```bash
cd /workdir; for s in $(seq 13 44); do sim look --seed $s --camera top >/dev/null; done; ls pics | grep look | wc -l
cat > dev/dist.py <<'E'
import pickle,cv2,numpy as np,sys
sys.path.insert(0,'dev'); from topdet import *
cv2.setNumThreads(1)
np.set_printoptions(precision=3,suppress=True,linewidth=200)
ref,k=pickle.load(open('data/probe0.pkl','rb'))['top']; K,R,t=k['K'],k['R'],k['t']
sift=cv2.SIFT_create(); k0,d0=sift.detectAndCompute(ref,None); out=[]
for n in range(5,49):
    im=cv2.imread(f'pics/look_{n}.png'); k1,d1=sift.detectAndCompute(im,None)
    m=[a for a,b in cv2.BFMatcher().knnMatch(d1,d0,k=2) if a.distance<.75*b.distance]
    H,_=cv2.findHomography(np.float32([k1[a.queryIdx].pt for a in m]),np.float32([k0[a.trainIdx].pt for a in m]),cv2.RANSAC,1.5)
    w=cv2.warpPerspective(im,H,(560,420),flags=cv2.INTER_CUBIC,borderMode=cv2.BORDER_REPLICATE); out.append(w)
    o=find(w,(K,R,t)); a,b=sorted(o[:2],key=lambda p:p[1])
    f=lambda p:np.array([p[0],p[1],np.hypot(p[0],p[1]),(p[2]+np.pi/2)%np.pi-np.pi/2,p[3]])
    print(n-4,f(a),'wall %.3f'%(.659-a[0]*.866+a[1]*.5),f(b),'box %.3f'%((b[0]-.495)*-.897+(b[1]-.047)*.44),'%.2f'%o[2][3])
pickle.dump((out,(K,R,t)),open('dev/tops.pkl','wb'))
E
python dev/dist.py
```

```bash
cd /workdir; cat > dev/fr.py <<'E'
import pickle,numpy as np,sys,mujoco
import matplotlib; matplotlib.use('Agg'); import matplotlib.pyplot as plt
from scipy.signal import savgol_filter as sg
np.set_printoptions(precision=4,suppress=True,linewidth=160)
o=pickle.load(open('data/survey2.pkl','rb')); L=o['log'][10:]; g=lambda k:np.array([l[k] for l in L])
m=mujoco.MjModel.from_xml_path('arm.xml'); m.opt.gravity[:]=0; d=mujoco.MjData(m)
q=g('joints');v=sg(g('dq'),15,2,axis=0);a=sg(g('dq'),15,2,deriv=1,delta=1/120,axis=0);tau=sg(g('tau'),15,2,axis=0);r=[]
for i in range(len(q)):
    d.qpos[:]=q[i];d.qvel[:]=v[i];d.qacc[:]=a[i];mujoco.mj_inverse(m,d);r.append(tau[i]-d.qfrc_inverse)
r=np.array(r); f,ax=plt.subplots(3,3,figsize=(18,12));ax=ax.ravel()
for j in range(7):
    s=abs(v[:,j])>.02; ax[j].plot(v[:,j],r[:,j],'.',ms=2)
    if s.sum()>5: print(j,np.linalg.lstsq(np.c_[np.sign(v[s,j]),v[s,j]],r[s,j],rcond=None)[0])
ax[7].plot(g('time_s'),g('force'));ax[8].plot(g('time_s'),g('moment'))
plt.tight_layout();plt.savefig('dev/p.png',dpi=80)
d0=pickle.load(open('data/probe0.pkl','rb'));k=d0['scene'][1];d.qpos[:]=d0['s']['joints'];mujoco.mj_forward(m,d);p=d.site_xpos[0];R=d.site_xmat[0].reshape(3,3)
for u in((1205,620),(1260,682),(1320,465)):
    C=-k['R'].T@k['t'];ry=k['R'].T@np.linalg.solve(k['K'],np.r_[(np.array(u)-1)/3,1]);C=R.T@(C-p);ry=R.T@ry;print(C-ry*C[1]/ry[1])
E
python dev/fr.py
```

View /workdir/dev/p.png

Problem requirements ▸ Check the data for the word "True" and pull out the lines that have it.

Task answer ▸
np.set_printoptions(precision=3,suppress=True,linewidth=200)
np.set_printoptions(precision=4,suppress=True,linewidth=160)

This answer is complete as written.